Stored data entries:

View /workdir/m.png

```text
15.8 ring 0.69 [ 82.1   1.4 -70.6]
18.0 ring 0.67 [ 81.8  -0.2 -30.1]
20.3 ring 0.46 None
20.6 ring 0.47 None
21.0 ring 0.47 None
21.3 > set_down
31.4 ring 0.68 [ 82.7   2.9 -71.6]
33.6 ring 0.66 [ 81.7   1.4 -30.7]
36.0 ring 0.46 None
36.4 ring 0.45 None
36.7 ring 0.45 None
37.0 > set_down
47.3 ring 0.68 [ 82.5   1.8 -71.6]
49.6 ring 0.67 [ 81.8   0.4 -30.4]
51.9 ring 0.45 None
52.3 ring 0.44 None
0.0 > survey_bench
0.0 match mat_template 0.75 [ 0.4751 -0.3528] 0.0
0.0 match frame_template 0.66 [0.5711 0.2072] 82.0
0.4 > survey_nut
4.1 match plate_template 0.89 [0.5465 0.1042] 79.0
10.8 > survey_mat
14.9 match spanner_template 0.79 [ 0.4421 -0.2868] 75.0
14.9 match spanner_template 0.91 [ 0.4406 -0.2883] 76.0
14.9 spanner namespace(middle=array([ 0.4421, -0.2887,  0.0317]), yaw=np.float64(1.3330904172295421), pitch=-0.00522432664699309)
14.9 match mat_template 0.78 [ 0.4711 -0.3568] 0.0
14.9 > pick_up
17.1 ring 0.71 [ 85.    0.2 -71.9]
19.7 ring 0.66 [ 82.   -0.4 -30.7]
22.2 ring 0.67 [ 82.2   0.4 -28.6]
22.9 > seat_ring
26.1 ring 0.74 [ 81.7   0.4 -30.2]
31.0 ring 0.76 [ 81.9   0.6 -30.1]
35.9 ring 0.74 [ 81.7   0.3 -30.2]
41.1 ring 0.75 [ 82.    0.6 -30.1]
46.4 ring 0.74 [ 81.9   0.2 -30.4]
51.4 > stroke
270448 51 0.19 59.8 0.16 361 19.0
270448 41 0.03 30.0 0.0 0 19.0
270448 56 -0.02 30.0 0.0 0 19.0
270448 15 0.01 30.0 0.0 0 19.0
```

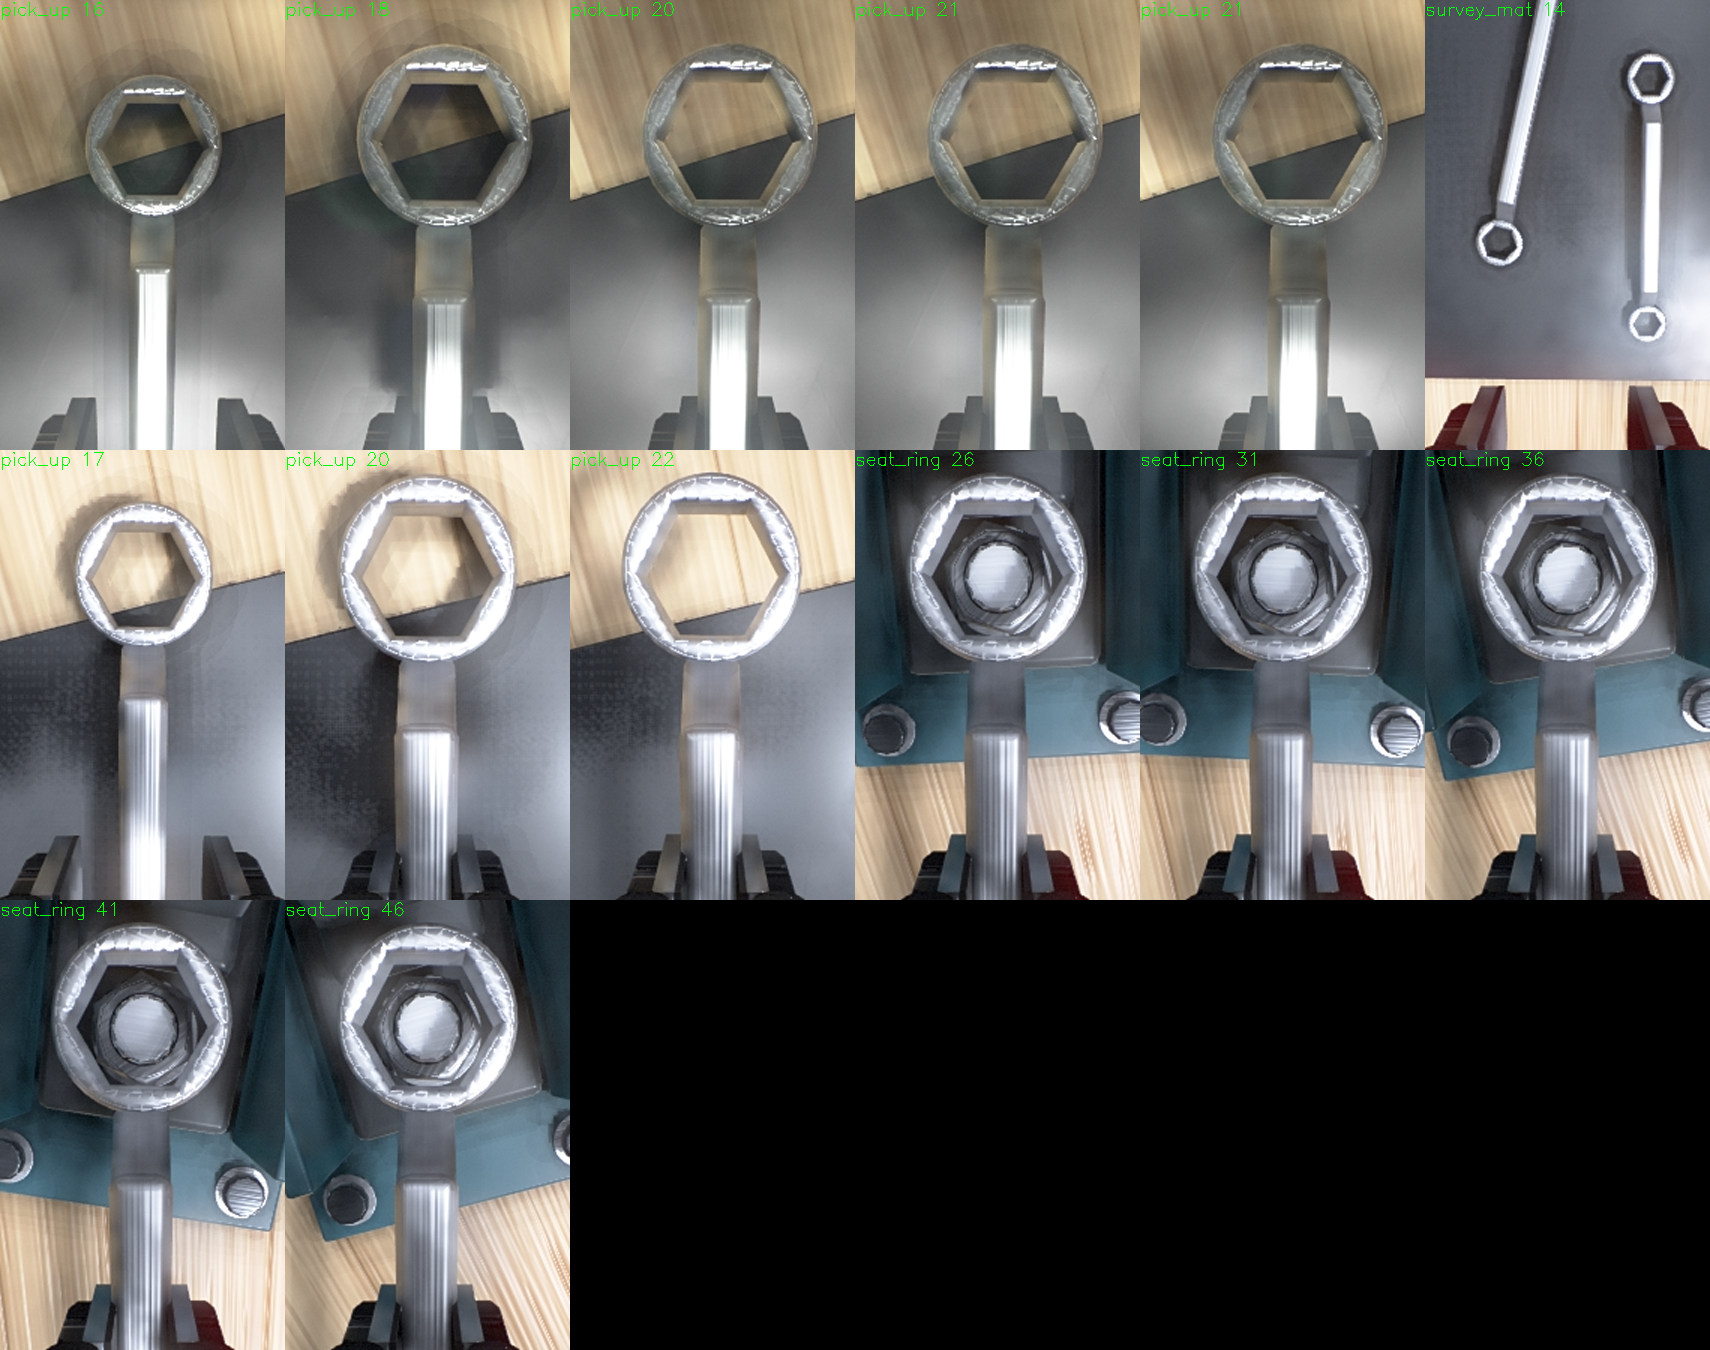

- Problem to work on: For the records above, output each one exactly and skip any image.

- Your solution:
View /workdir/m.png

```text
15.8 ring 0.69 [ 82.1   1.4 -70.6]
18.0 ring 0.67 [ 81.8  -0.2 -30.1]
20.3 ring 0.46 None
20.6 ring 0.47 None
21.0 ring 0.47 None
21.3 > set_down
31.4 ring 0.68 [ 82.7   2.9 -71.6]
33.6 ring 0.66 [ 81.7   1.4 -30.7]
36.0 ring 0.46 None
36.4 ring 0.45 None
36.7 ring 0.45 None
37.0 > set_down
47.3 ring 0.68 [ 82.5   1.8 -71.6]
49.6 ring 0.67 [ 81.8   0.4 -30.4]
51.9 ring 0.45 None
52.3 ring 0.44 None
0.0 > survey_bench
0.0 match mat_template 0.75 [ 0.4751 -0.3528] 0.0
0.0 match frame_template 0.66 [0.5711 0.2072] 82.0
0.4 > survey_nut
4.1 match plate_template 0.89 [0.5465 0.1042] 79.0
10.8 > survey_mat
14.9 match spanner_template 0.79 [ 0.4421 -0.2868] 75.0
14.9 match spanner_template 0.91 [ 0.4406 -0.2883] 76.0
14.9 spanner namespace(middle=array([ 0.4421, -0.2887,  0.0317]), yaw=np.float64(1.3330904172295421), pitch=-0.00522432664699309)
14.9 match mat_template 0.78 [ 0.4711 -0.3568] 0.0
14.9 > pick_up
17.1 ring 0.71 [ 85.    0.2 -71.9]
19.7 ring 0.66 [ 82.   -0.4 -30.7]
22.2 ring 0.67 [ 82.2   0.4 -28.6]
22.9 > seat_ring
26.1 ring 0.74 [ 81.7   0.4 -30.2]
31.0 ring 0.76 [ 81.9   0.6 -30.1]
35.9 ring 0.74 [ 81.7   0.3 -30.2]
41.1 ring 0.75 [ 82.    0.6 -30.1]
46.4 ring 0.74 [ 81.9   0.2 -30.4]
51.4 > stroke
270448 51 0.19 59.8 0.16 361 19.0
270448 41 0.03 30.0 0.0 0 19.0
270448 56 -0.02 30.0 0.0 0 19.0
270448 15 0.01 30.0 0.0 0 19.0
```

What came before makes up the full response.